Kurdish analyst Wladimir van Wilgenburg described the decision to prosecute foreign fighters for battling Daesh with the Syrian Democratic Forces and YPG, groups backed by the US-led coalition, as “strange.”
“How you can prosecute someone for terrorism offenses if they fight against terrorism?”
Kup, who joined the fight against Daesh after seeing “what they were doing to women, children, the elderly, people who really couldn’t defend themselves,” described the treatment being handed out to fellow volunteers as “nerve-racking.”
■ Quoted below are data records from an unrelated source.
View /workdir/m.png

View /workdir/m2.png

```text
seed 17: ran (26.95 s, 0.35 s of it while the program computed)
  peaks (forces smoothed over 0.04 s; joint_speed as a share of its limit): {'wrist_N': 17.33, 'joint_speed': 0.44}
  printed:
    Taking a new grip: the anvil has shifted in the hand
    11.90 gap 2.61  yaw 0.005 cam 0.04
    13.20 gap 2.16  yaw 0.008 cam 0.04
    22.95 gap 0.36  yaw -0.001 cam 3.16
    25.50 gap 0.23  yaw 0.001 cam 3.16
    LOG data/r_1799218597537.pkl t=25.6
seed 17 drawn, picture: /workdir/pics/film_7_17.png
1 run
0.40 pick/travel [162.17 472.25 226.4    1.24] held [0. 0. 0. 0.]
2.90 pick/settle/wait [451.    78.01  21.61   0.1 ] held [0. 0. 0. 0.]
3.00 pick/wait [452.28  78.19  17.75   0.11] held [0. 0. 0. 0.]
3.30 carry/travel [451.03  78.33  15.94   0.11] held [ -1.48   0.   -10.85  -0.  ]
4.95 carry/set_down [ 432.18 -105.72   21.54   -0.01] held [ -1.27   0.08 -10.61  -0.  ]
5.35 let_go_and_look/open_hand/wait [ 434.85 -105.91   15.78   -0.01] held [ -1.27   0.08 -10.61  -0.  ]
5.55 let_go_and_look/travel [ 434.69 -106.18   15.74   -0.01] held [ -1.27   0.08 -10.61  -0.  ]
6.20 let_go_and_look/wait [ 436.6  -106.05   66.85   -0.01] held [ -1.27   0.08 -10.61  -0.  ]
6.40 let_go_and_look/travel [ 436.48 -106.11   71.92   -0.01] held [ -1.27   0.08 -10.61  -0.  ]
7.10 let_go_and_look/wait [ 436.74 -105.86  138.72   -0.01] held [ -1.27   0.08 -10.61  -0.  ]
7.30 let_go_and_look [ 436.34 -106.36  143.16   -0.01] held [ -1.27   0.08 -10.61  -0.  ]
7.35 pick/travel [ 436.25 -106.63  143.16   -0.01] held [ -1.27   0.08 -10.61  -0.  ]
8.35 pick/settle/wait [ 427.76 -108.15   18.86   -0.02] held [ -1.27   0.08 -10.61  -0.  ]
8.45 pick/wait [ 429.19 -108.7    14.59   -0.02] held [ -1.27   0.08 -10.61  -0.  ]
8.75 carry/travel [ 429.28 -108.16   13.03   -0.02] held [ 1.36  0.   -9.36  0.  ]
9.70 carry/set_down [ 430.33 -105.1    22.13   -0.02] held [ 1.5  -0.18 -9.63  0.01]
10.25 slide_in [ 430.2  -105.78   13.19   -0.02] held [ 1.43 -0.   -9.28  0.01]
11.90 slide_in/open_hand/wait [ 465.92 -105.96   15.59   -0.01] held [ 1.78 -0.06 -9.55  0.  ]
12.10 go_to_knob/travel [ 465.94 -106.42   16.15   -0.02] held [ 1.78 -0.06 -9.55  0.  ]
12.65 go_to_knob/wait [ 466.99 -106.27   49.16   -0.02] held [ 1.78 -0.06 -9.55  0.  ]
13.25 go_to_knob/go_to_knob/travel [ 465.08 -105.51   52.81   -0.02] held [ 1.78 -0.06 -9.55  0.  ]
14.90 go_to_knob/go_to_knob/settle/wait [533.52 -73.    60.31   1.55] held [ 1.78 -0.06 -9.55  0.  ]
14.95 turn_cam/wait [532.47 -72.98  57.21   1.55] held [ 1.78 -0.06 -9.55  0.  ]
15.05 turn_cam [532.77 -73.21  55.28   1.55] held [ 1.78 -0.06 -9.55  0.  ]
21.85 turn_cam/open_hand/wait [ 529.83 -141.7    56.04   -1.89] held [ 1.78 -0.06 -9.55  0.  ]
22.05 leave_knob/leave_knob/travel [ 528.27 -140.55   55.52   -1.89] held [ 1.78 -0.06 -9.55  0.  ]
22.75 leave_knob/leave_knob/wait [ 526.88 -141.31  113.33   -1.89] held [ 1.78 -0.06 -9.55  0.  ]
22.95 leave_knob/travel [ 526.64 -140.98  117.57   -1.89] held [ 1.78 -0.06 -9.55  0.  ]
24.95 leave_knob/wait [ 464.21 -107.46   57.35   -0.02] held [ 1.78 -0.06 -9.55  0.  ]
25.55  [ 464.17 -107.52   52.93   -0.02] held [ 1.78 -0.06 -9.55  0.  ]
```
Hundreds of foreign fighters from the US, Canada, UK and other European countries have traveled to Syria to fight with the YPG and its women’s fighting unit, the YPJ, whose role in defeating Daesh on the battlefield and liberating Yazidi women held captive by the terror group has been widely documented by international media outlets.
“The Kurds are seen as the ‘good guys’ among the many actors fighting in Syria,” said Robert Lowe, deputy director of the Middle East Center at the London School of Economic and Political Sciences.
“The appeal lies in a combination of the radical leftist ideology, sympathy for an oppressed ethnic minority, and hostility toward Daesh.”
Many Western volunteers who travel to join the YPG have huge social media followings and hero status among supporters back home. One Norwegian volunteer, who gives his name as Mike Peshmerganor, has more than 74,000 followers on his Facebook page and 171,000 followers on Twitter.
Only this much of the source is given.